1 – A Stained Wood Surface
Create a new image in Photoshop. I recommend making it 500 pixels wide, by 400 tall. Much bigger than that, and it will take too long to load.
Create a new layer.
Fill the area with a dark orange colour.
Click Filter > Noise > Add Noise. Choose Gaussian, and set the Amount to about 6.
Click Filter > Blur > Motion Blur. Set the Angle to 0°, and the Distance to 10.
If the colour isn't quite right, press Ctrl+U to bring up the Hue/Saturation Properties.
Right-click this layer in the Layers window, and choose Blending Options. Click on Gradient Overlay. Change the Blend Mode to Overlay, and set the Opacity to around 65%. Choose the black-white gradient from the drop-down box, if it isn't already selected.
Create a new layer.
Change this layer's Mode from Normal to Overlay.
Make sure your foreground and background colours are black and white. Click Filter > Render > Clouds.
Click Image > Adjustments > Brightness/Contrast. Set the Contrast to maximum.
2 – A piece of note paper
Create a new layer.
Select a rectangular area.
Fill the area with a very slightly off-white colour.
Click Filter > Noise > Add Noise. Set the Amount to about 3.
Press Ctrl+D to deselect.
Select a light blue colour. Use the Text Tool to put in a row of equal signs (=), followed by rows of dashes. On the Character Palette, reduce your Tracking to a negative number if there are spaces between your dashes. (Click Window > Character if you can't see the Character Palette.)
Right-click your layer in the Layers Palette, and choose Blending Options. Click on Drop Shadow, and change its Distance to 3 pixels.
3 – Adding text and more paper
Download a handwriting font from somewhere, or use the one that I've used. (Copy it to your WINDOWS\Fonts folder. Go to that folder with Windows Explorer, and click File > Install New Font.)
At the bottom of the Layers Window, click the Create a New Set icon. Drag your white paper layer, your blue lines layer, and your text layer into the Set folder you've just created. Right-click this layer set, and Duplicate it a few times.
Click on each layer set, and rotate it a bit, by pressing Ctrl+T.
Change the text of the lower pieces of paper, to make them look realistic.
4 – Making a Pencil
Create a new layer.
Select a long, rectangular area.
Fill the area with a colour. I've used blue here.
Right-click your layer in the Layers Palette, and choose Blending Options. Change the Blend Mode to Overlay, and set the Opacity to 35%. Change the Style to Reflected (this makes your gradient a mirror image). Tick Reverse, and click on the gradient to edit it. Drag the tabs around until they look like the diagram above. This will cause the dark-light-dark bands that give it the appearance of a normal hexagonal pencil.
5 – Adding an eraser
For each of the eraser and metal band, repeat the same process that you used to make the pencil shaft. With these two pieces, give them a Gradient Overlay in the Blending Options. Change the Blend Mode to Overlay, and the Style to Reflected, but don't edit the gradient. These pieces should appear cylindrical, and not hexagonal like the pencil shaft.

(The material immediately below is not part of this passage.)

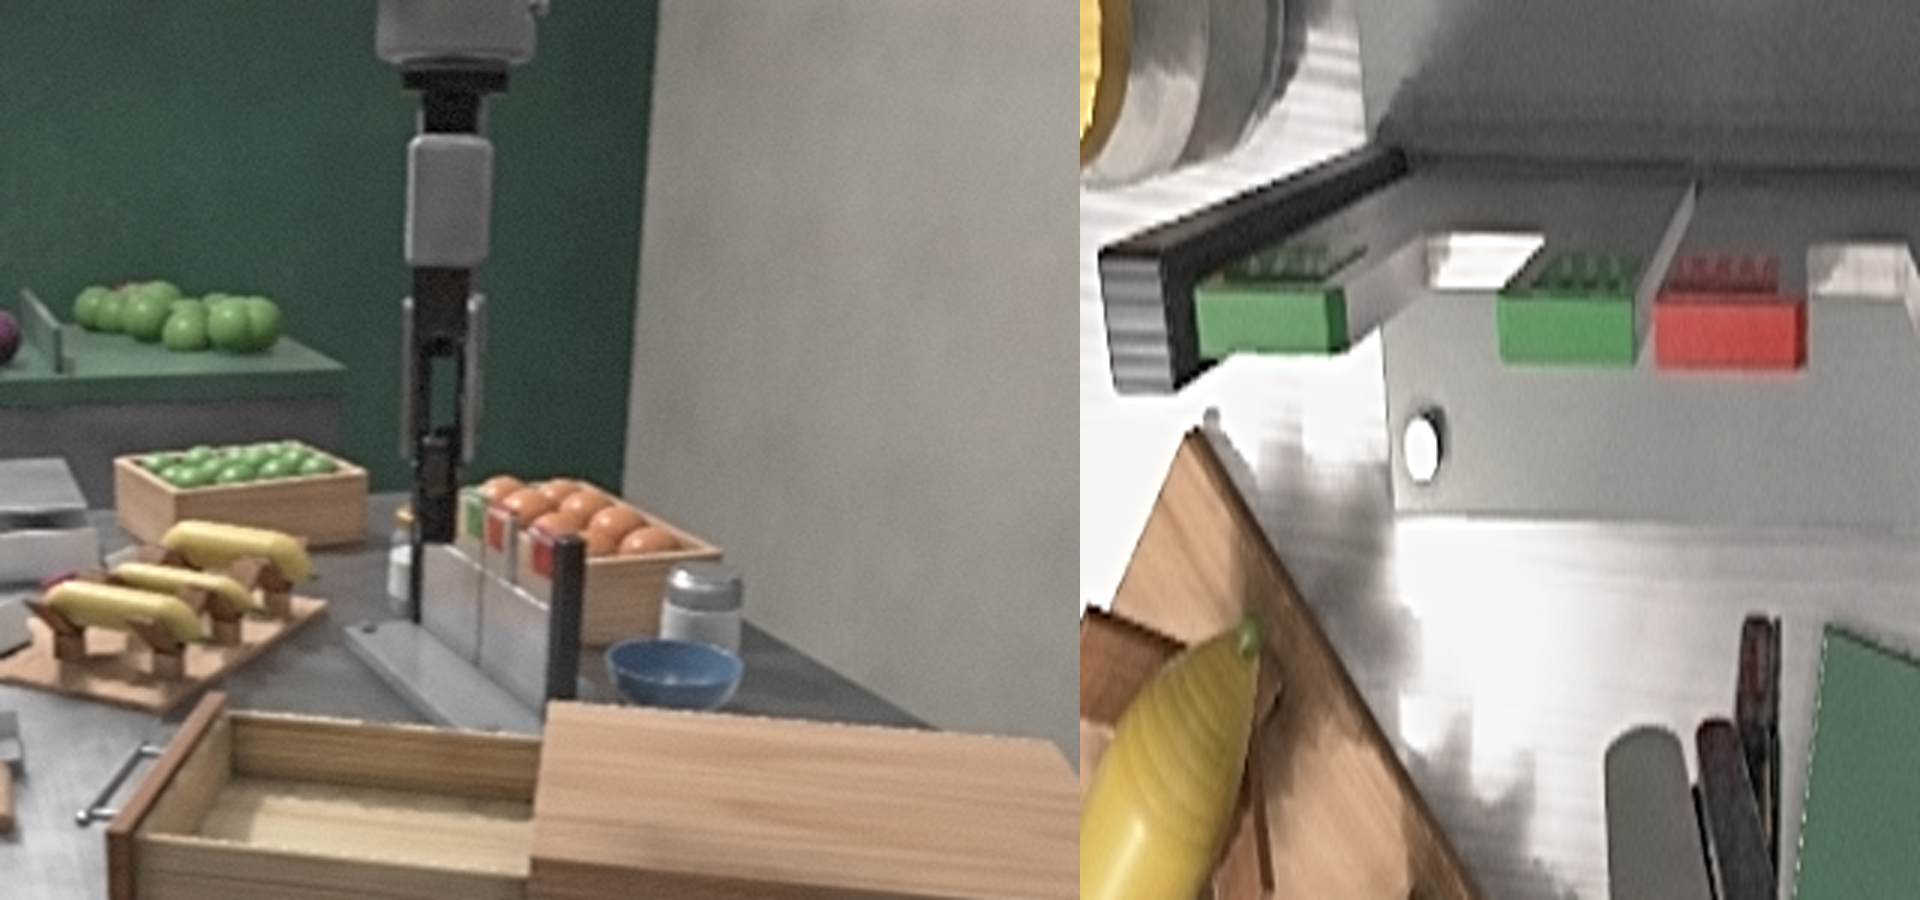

Remember, you can use the Hue/Saturation Window to change the colour of your pencil parts at any time. Press Ctrl+U to do so.
6 – Adding the pencil tip
Right-click the layer of your pencil shaft, and click Duplicate Layer. Press Ctrl+T to transform it. Make this new section much shorter, and place it at the end of the pencil shaft, as shown. Use the Hue/Saturation window (Ctrl+U) to change it to a light woody colour.
Create a new layer, and drag it down the Layers window, so it's underneath your wooden pencil tip layer.
Click on your wooden pencil tip layer, and press Ctrl+E. This will merge it into the layer below it. The gradient is now part of the layer, not an added effect, so it will change when you reshape the pencil tip.
7 – Sharpening the pencil
Click Edit > Transform > Perspective.
Hold Alt and Ctrl, and drag the bottom right corner upwards. The other corner will come in to meet it, forming a point.
Select the very tip of the pencil, and press Ctrl+U to edit its Hue/Saturation properties. Reduce the Brightness and Saturation until the pencil tip is dark grey.
Click the empty boxes next to each of the layers that make up the pencil. Then click Layer > Merge Linked, or just press Ctrl+E.
Right-click your layer in the Layers Palette, and choose Blending Options. Give it a Drop Shadow, but Change the Size and Distance to 2, so your pencil doesn't look like it's flying.
8 – Another pencil, and some menu text
Duplicate your pencil, and use Ctrl+U to change your new pencil's colour. (Select the colour of your pencil from the menu first, so you're only changing the pencil shaft colour.)
Press Ctrl+T to rotate and position your pencils.
Type in some menu text wherever you have room. Make your text colour black, but reduce the layer's Opacity.
Finally, click File > Save For Web, and save your image as a jpeg, at Quality 60.